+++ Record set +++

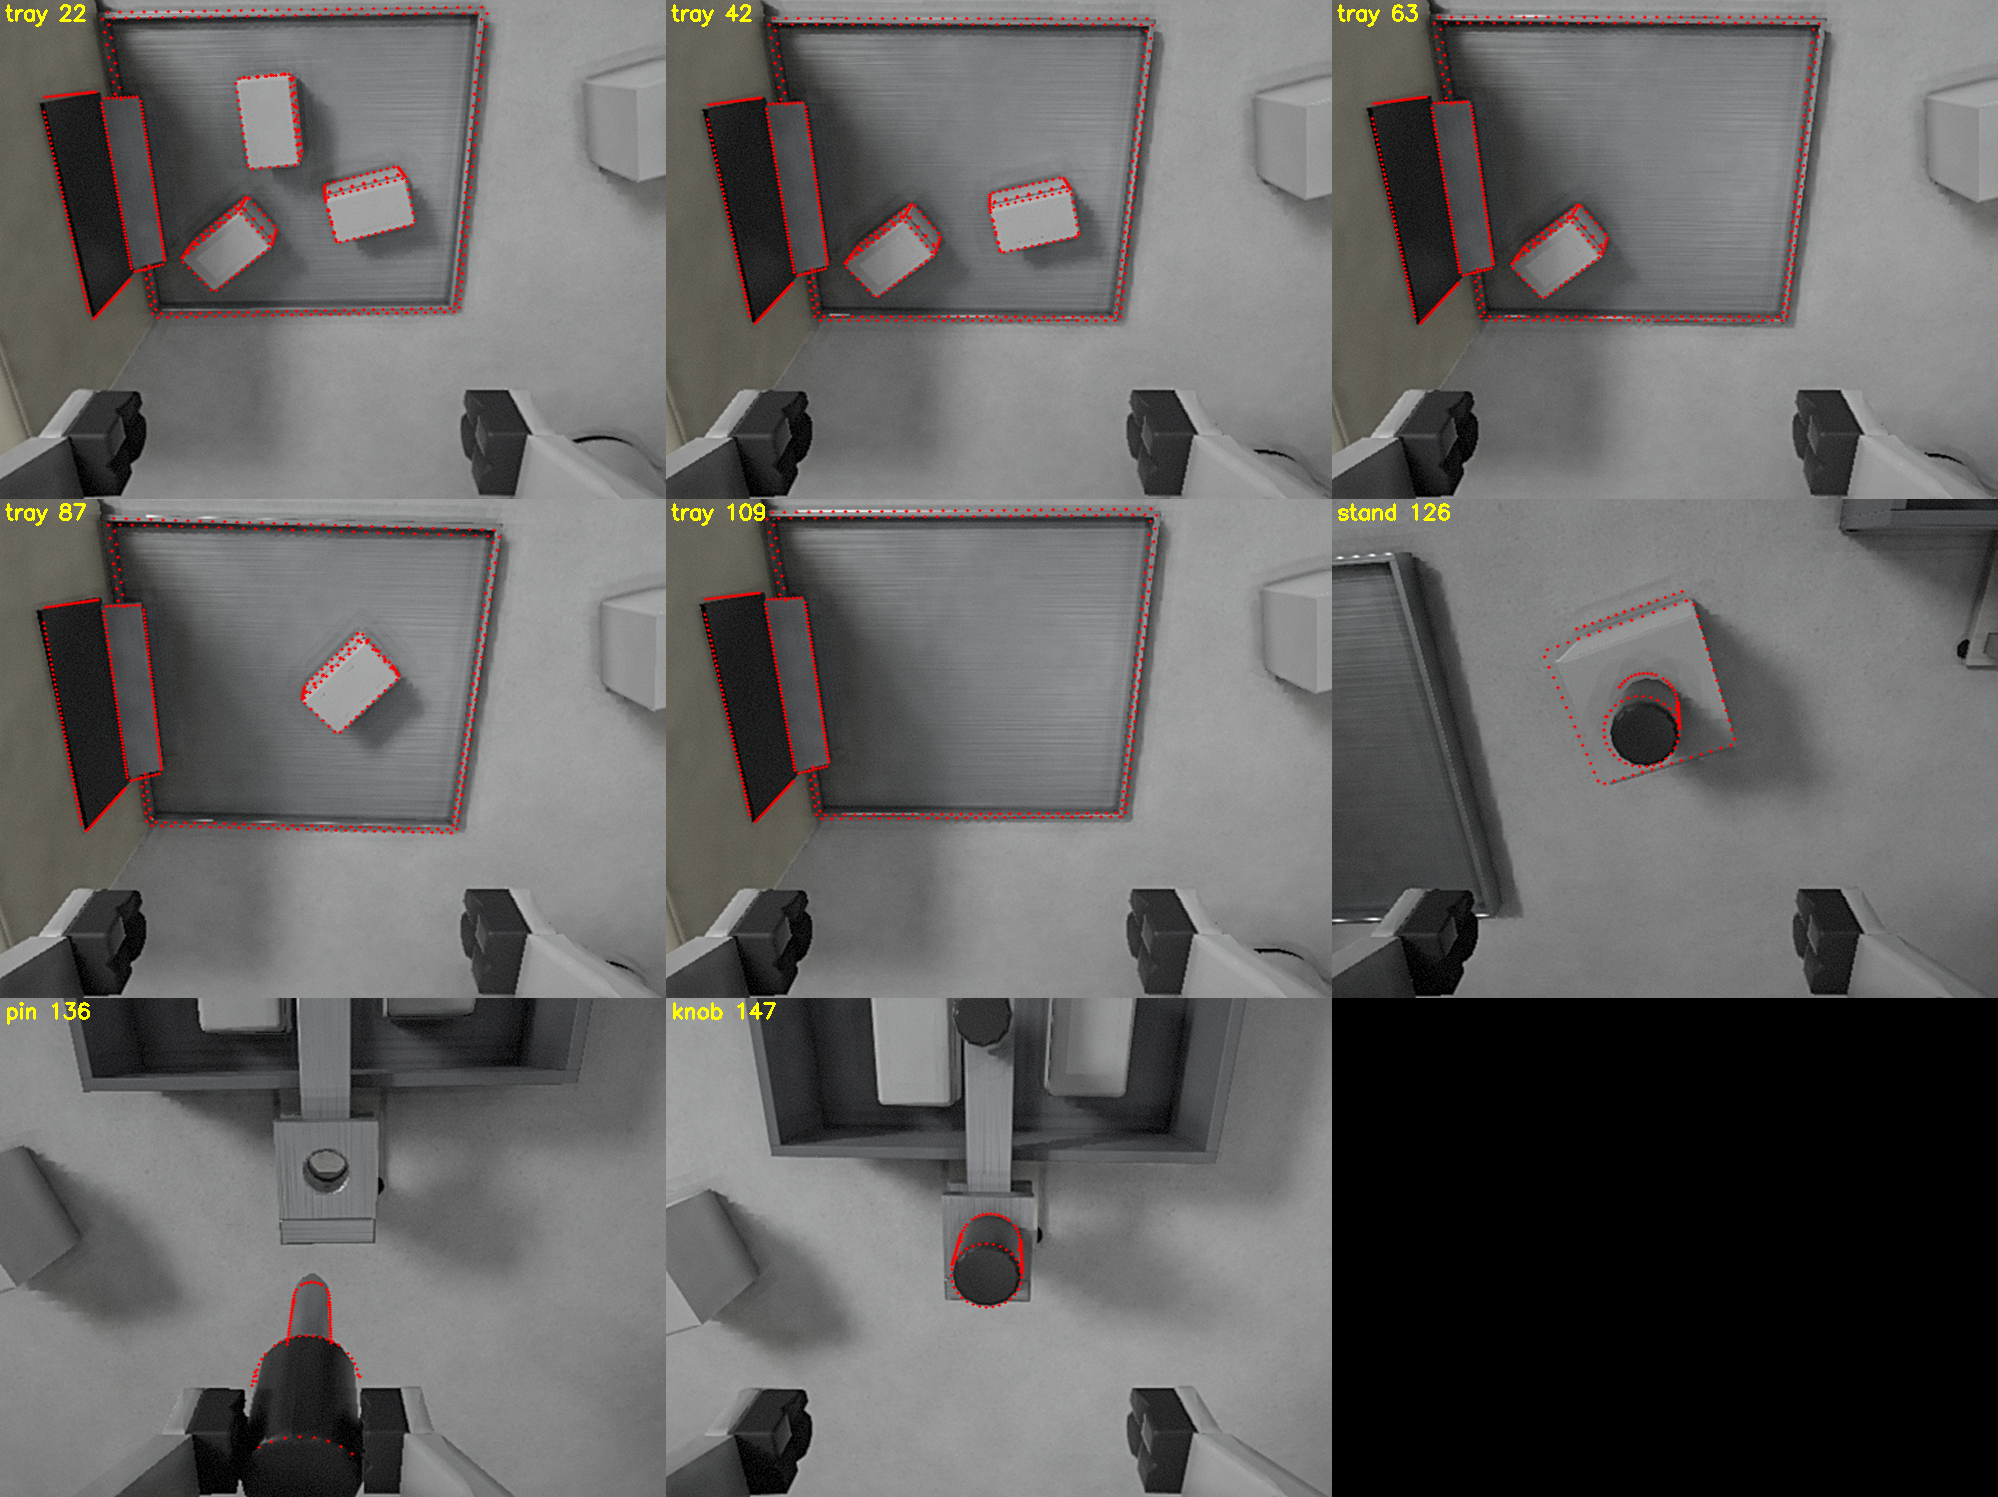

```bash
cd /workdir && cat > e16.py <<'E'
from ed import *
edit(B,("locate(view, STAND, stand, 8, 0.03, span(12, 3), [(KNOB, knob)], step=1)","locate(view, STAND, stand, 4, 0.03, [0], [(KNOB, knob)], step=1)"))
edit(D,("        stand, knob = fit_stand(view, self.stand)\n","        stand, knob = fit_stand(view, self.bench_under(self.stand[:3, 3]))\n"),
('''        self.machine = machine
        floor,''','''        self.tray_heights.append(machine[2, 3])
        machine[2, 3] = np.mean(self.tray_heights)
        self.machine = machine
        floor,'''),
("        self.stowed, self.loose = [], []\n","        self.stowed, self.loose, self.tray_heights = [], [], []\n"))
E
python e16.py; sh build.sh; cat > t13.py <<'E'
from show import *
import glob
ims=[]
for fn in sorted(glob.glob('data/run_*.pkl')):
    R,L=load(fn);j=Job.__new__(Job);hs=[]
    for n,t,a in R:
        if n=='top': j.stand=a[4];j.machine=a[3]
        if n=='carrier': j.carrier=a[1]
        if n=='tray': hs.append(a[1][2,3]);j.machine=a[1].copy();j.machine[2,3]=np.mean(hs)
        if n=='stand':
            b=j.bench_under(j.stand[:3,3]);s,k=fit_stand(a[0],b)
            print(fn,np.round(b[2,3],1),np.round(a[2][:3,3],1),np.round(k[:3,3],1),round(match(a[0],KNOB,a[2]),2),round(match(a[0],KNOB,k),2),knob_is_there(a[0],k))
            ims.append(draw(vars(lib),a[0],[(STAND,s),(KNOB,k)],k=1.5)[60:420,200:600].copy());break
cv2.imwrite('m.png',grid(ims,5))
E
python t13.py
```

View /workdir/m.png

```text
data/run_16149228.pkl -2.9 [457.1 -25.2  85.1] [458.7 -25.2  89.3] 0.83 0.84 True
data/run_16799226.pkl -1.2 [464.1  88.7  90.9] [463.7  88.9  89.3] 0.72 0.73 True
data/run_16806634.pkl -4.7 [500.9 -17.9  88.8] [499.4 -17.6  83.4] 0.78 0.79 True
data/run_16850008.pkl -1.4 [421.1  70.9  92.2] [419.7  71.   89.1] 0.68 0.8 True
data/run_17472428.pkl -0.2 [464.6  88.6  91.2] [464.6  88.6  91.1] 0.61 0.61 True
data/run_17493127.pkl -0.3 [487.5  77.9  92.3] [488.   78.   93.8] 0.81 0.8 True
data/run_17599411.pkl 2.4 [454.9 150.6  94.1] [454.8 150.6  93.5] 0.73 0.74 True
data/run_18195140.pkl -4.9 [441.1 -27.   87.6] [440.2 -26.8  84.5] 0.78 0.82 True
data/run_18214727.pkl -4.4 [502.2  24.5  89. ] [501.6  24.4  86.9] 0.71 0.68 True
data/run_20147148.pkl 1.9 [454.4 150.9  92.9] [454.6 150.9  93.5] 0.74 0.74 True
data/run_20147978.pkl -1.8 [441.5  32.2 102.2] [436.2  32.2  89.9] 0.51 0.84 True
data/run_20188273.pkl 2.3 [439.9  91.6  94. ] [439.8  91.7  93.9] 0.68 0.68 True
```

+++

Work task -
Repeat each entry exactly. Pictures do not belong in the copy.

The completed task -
```bash
cd /workdir && cat > e16.py <<'E'
from ed import *
edit(B,("locate(view, STAND, stand, 8, 0.03, span(12, 3), [(KNOB, knob)], step=1)","locate(view, STAND, stand, 4, 0.03, [0], [(KNOB, knob)], step=1)"))
edit(D,("        stand, knob = fit_stand(view, self.stand)\n","        stand, knob = fit_stand(view, self.bench_under(self.stand[:3, 3]))\n"),
('''        self.machine = machine
        floor,''','''        self.tray_heights.append(machine[2, 3])
        machine[2, 3] = np.mean(self.tray_heights)
        self.machine = machine
        floor,'''),
("        self.stowed, self.loose = [], []\n","        self.stowed, self.loose, self.tray_heights = [], [], []\n"))
E
python e16.py; sh build.sh; cat > t13.py <<'E'
from show import *
import glob
ims=[]
for fn in sorted(glob.glob('data/run_*.pkl')):
    R,L=load(fn);j=Job.__new__(Job);hs=[]
    for n,t,a in R:
        if n=='top': j.stand=a[4];j.machine=a[3]
        if n=='carrier': j.carrier=a[1]
        if n=='tray': hs.append(a[1][2,3]);j.machine=a[1].copy();j.machine[2,3]=np.mean(hs)
        if n=='stand':
            b=j.bench_under(j.stand[:3,3]);s,k=fit_stand(a[0],b)
            print(fn,np.round(b[2,3],1),np.round(a[2][:3,3],1),np.round(k[:3,3],1),round(match(a[0],KNOB,a[2]),2),round(match(a[0],KNOB,k),2),knob_is_there(a[0],k))
            ims.append(draw(vars(lib),a[0],[(STAND,s),(KNOB,k)],k=1.5)[60:420,200:600].copy());break
cv2.imwrite('m.png',grid(ims,5))
E
python t13.py
```

View /workdir/m.png

```text
data/run_16149228.pkl -2.9 [457.1 -25.2  85.1] [458.7 -25.2  89.3] 0.83 0.84 True
data/run_16799226.pkl -1.2 [464.1  88.7  90.9] [463.7  88.9  89.3] 0.72 0.73 True
data/run_16806634.pkl -4.7 [500.9 -17.9  88.8] [499.4 -17.6  83.4] 0.78 0.79 True
data/run_16850008.pkl -1.4 [421.1  70.9  92.2] [419.7  71.   89.1] 0.68 0.8 True
data/run_17472428.pkl -0.2 [464.6  88.6  91.2] [464.6  88.6  91.1] 0.61 0.61 True
data/run_17493127.pkl -0.3 [487.5  77.9  92.3] [488.   78.   93.8] 0.81 0.8 True
data/run_17599411.pkl 2.4 [454.9 150.6  94.1] [454.8 150.6  93.5] 0.73 0.74 True
data/run_18195140.pkl -4.9 [441.1 -27.   87.6] [440.2 -26.8  84.5] 0.78 0.82 True
data/run_18214727.pkl -4.4 [502.2  24.5  89. ] [501.6  24.4  86.9] 0.71 0.68 True
data/run_20147148.pkl 1.9 [454.4 150.9  92.9] [454.6 150.9  93.5] 0.74 0.74 True
data/run_20147978.pkl -1.8 [441.5  32.2 102.2] [436.2  32.2  89.9] 0.51 0.84 True
data/run_20188273.pkl 2.3 [439.9  91.6  94. ] [439.8  91.7  93.9] 0.68 0.68 True
```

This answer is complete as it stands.